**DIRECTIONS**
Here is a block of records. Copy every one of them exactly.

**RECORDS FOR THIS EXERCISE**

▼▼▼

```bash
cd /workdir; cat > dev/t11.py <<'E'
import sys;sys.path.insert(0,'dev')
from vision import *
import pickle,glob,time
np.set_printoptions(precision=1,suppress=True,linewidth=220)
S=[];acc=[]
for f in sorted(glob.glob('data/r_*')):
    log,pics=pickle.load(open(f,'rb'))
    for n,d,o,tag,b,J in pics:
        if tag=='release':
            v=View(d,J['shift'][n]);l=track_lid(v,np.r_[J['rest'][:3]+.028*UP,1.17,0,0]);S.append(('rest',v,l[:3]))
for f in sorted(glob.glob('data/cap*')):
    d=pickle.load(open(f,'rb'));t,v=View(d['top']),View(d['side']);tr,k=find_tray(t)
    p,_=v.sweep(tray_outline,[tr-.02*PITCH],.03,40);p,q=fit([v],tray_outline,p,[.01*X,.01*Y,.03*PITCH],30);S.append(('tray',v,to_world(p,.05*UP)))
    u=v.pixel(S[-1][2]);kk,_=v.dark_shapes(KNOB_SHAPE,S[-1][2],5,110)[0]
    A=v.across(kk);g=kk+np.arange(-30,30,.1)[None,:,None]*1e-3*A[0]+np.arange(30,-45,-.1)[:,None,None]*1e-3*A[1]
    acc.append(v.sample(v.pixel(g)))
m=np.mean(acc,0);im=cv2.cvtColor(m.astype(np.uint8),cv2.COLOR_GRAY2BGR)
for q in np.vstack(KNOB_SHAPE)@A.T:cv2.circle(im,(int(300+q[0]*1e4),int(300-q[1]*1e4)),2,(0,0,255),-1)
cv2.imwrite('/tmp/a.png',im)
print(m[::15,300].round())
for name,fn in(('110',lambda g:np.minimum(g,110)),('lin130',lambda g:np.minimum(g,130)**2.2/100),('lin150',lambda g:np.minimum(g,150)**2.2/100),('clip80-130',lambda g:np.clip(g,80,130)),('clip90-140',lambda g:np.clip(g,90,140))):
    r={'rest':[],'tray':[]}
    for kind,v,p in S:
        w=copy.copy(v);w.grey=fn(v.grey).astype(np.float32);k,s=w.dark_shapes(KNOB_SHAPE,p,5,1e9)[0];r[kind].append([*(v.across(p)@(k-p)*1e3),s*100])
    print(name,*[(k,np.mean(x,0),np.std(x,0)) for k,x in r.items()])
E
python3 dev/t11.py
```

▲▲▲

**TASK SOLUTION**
```bash
cd /workdir; cat > dev/t11.py <<'E'
import sys;sys.path.insert(0,'dev')
from vision import *
import pickle,glob,time
np.set_printoptions(precision=1,suppress=True,linewidth=220)
S=[];acc=[]
for f in sorted(glob.glob('data/r_*')):
    log,pics=pickle.load(open(f,'rb'))
    for n,d,o,tag,b,J in pics:
        if tag=='release':
            v=View(d,J['shift'][n]);l=track_lid(v,np.r_[J['rest'][:3]+.028*UP,1.17,0,0]);S.append(('rest',v,l[:3]))
for f in sorted(glob.glob('data/cap*')):
    d=pickle.load(open(f,'rb'));t,v=View(d['top']),View(d['side']);tr,k=find_tray(t)
    p,_=v.sweep(tray_outline,[tr-.02*PITCH],.03,40);p,q=fit([v],tray_outline,p,[.01*X,.01*Y,.03*PITCH],30);S.append(('tray',v,to_world(p,.05*UP)))
    u=v.pixel(S[-1][2]);kk,_=v.dark_shapes(KNOB_SHAPE,S[-1][2],5,110)[0]
    A=v.across(kk);g=kk+np.arange(-30,30,.1)[None,:,None]*1e-3*A[0]+np.arange(30,-45,-.1)[:,None,None]*1e-3*A[1]
    acc.append(v.sample(v.pixel(g)))
m=np.mean(acc,0);im=cv2.cvtColor(m.astype(np.uint8),cv2.COLOR_GRAY2BGR)
for q in np.vstack(KNOB_SHAPE)@A.T:cv2.circle(im,(int(300+q[0]*1e4),int(300-q[1]*1e4)),2,(0,0,255),-1)
cv2.imwrite('/tmp/a.png',im)
print(m[::15,300].round())
for name,fn in(('110',lambda g:np.minimum(g,110)),('lin130',lambda g:np.minimum(g,130)**2.2/100),('lin150',lambda g:np.minimum(g,150)**2.2/100),('clip80-130',lambda g:np.clip(g,80,130)),('clip90-140',lambda g:np.clip(g,90,140))):
    r={'rest':[],'tray':[]}
    for kind,v,p in S:
        w=copy.copy(v);w.grey=fn(v.grey).astype(np.float32);k,s=w.dark_shapes(KNOB_SHAPE,p,5,1e9)[0];r[kind].append([*(v.across(p)@(k-p)*1e3),s*100])
    print(name,*[(k,np.mean(x,0),np.std(x,0)) for k,x in r.items()])
E
python3 dev/t11.py
```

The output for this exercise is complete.